Though Western America is now a Happy Meal collection of fast food franchises and big box stores there is still a lot of heart to be found in the Heartland if you know where to look.
You look in small towns away from major cities and highways, in out of the way places where ordinary people live extraordinary lives.
You look by just wanting to find American treasures of passion and goodness boiled down to old fashioned common sense in very uncommon people. And by not being in a hurry to get where you’re going. So much the better if you’re not going anywhere in particular.

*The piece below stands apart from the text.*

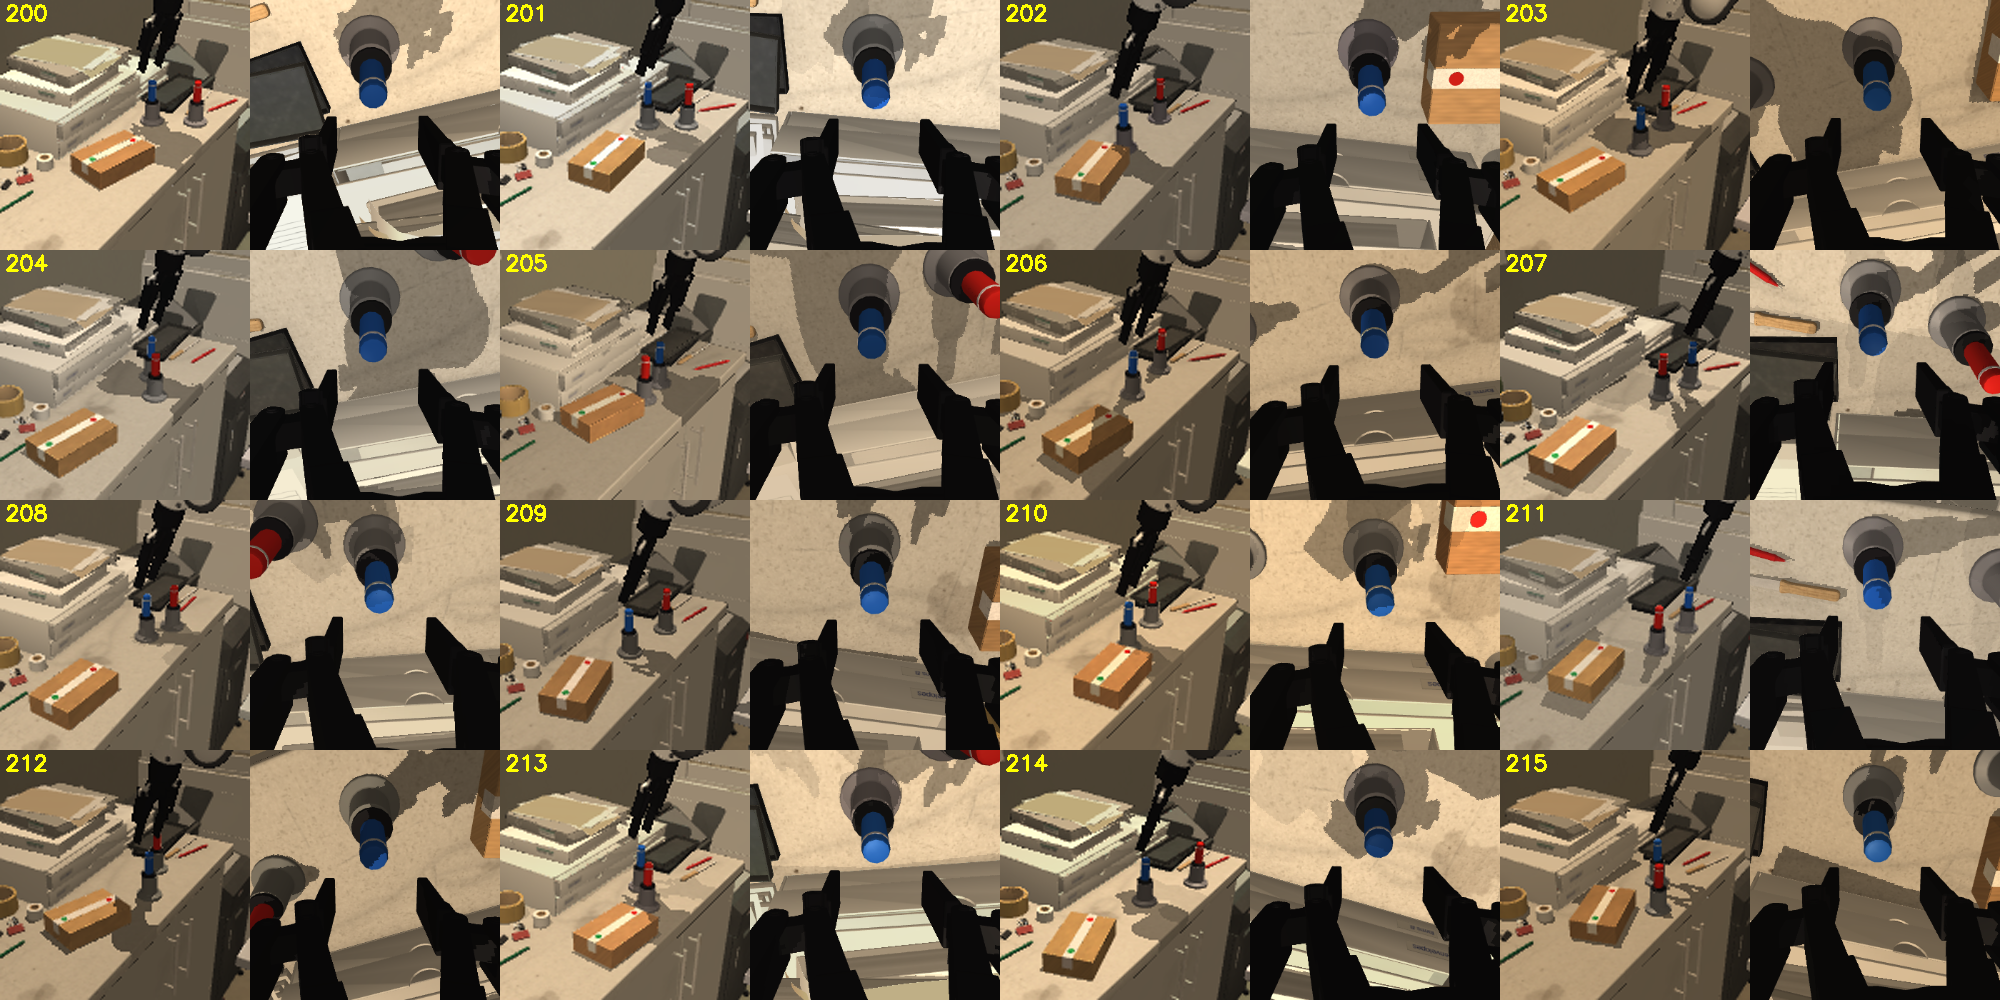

My friend, Chuck Woodbury, has lived the life of a motor home vagabond for nigh on to 50 years and has managed to earn a living and buy gas writing about his adventures, the oddball places he has discovered and the people he has met. Inevitably, all of Chuck’s stories are wonderful in their uniqueness and astonishing in their consistency.
Americans everywhere are all the same. When you peel off the layers of anxiety, necessity and pretense we all just want to enjoy our lives with our families, our friends, and most importantly, ourselves.
My father, Don Williams, surely wasn’t the first person who ever said this but he was the first who said it to me:
“Until you learn to be alone and love yourself, you’ll never be worth a damn to anybody else.”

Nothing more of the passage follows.